Focusing on the persistence aspect, I had thought a file based cache backing up the
in memory cache would be useful (even if it wasn''t shared between NK instances in
the cluster).
I had thought about whether such file based cache could even just be a shared directory.
But that''s risky because of race conditions where two NK machines could be trying
to write a file at the same time right.
Alternatively, for the sharing part maybe a database storing the generated html as
a CLOB would be better...
In either case, my thought had been that if a request is made for a resource, the
"persistent cache" should be checked first, and if the resource isn''t found there,
then the actual XSL transform should be run, and the result stored back in the "persistent
cache" and returned.
In fact what might work well for us would be the idea that simply deleting the file
for a certain document from this "cache" (or the appropriate record from the database
in the other design) should be the clue to re-transform the XML - i.e. that should
be the equivalent of "breaking the golden thread".
I think Peter had already clued me in to the idea that it''s semantics whether what
I''m talking about is a "custom cache" versus just an application level "persistent
data store".
In either case, I''m wondering if anybody''s already built a module that does something
similar (for a moment I thought the "failover persistent data store" was similar but
then I realized it wasn''t).
Otherwise if anybody has some tips/thoughts about how to build it any advice would
be welcome.
e.g. It seems like I should be able to accommodate either the file based or database
based "persistent cache" by placing it behind the "persistent data store"/"pds" service
right.
And then is there an obvious way I can make this general/reusable? It''s simply that
I''d make my own module that the resources that should be "persistence cached" should
be requested "through"? Something like "active:persistentCache" where an "operator"
is the URI for the resource to be requested? (this is hinted at in the Terracotta
cache thread here on the forum).
And how would I make sure the NK4 in memory cache doesn''t interfere with the behavior
I''m after? i.e.
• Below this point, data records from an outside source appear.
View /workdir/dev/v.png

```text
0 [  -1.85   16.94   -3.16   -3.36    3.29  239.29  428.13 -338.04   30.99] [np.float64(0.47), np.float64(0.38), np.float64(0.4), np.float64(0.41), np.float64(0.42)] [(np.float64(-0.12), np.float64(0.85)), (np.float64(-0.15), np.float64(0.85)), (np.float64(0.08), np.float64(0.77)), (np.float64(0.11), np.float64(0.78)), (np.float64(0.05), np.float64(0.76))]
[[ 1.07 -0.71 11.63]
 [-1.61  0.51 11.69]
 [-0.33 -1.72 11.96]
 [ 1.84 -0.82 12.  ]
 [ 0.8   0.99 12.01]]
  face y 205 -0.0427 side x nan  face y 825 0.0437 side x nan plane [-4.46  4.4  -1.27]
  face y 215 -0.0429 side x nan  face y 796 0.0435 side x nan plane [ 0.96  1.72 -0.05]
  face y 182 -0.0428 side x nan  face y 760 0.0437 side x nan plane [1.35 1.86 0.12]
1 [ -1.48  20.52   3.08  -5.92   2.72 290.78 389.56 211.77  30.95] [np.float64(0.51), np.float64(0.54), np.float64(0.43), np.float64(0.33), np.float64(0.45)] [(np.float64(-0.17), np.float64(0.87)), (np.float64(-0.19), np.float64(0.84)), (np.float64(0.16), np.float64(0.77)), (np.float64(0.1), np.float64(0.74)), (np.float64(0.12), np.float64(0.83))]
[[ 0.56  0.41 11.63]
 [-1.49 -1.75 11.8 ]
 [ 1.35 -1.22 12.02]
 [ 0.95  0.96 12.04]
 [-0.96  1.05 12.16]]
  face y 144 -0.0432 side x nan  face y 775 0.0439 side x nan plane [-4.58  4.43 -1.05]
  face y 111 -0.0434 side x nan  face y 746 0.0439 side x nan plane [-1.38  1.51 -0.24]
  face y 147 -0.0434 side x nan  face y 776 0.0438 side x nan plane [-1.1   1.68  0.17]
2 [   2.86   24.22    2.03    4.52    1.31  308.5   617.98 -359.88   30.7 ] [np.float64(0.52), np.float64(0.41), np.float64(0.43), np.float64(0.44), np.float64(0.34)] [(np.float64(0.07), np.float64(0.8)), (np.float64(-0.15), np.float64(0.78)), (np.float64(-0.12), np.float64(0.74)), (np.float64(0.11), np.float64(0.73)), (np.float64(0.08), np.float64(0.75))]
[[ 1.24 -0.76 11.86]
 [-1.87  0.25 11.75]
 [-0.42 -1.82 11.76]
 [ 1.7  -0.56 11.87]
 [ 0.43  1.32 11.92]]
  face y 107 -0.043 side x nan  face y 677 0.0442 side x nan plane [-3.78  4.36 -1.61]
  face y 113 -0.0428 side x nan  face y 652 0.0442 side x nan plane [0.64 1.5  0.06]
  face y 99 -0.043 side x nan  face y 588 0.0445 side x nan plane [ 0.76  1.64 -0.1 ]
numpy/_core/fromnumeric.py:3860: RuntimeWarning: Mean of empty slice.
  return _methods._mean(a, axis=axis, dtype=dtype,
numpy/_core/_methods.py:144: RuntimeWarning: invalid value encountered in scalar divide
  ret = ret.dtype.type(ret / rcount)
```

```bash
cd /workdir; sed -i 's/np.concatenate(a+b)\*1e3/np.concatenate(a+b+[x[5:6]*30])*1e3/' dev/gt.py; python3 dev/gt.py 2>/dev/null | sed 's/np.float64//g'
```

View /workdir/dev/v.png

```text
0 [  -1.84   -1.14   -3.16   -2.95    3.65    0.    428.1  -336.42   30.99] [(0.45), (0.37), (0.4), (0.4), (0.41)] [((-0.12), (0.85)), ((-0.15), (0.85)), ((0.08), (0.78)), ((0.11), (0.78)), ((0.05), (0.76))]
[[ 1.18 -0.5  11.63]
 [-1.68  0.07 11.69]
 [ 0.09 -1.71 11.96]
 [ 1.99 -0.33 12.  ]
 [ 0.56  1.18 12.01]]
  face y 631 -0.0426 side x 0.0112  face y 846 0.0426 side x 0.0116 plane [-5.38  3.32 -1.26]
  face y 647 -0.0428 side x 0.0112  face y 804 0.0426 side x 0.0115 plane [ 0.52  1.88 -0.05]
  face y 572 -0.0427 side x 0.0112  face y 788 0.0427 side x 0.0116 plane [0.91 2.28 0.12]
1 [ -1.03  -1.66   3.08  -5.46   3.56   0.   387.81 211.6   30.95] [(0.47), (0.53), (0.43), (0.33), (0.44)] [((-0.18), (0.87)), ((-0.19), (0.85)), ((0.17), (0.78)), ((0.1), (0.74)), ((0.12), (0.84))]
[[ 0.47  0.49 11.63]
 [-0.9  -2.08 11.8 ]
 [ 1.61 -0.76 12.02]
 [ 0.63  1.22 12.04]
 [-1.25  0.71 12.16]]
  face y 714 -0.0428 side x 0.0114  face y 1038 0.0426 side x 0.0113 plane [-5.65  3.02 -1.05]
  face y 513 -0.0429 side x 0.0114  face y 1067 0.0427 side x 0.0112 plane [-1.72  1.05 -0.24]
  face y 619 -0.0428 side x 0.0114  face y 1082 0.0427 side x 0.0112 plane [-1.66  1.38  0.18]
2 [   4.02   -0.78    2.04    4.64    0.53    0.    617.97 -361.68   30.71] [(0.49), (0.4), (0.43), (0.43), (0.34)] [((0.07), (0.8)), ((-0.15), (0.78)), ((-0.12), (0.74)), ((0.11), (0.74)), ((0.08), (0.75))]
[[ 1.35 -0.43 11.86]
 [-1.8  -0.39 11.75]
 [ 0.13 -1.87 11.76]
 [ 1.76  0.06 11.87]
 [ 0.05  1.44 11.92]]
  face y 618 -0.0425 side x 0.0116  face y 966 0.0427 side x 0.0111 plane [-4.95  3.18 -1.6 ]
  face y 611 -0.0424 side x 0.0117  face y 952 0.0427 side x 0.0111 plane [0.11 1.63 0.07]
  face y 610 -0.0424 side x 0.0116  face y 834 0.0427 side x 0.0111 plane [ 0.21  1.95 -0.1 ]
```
It''s no problem if the resource is retrieved from the in memory
cache if it''s also in the "persistent cache" area, but if I really do want the "convenience"
of being able to manually delete from the persistent cache area as the sign to "regnerate"
the resource, I have to be sure the in memory cache gets invalidated in that case.
I was thinking I need to do an EXISTS on each request for a resource. Or am I better
off using the golden thread pattern after all...
Sorry for the long message - any advice is appreciated...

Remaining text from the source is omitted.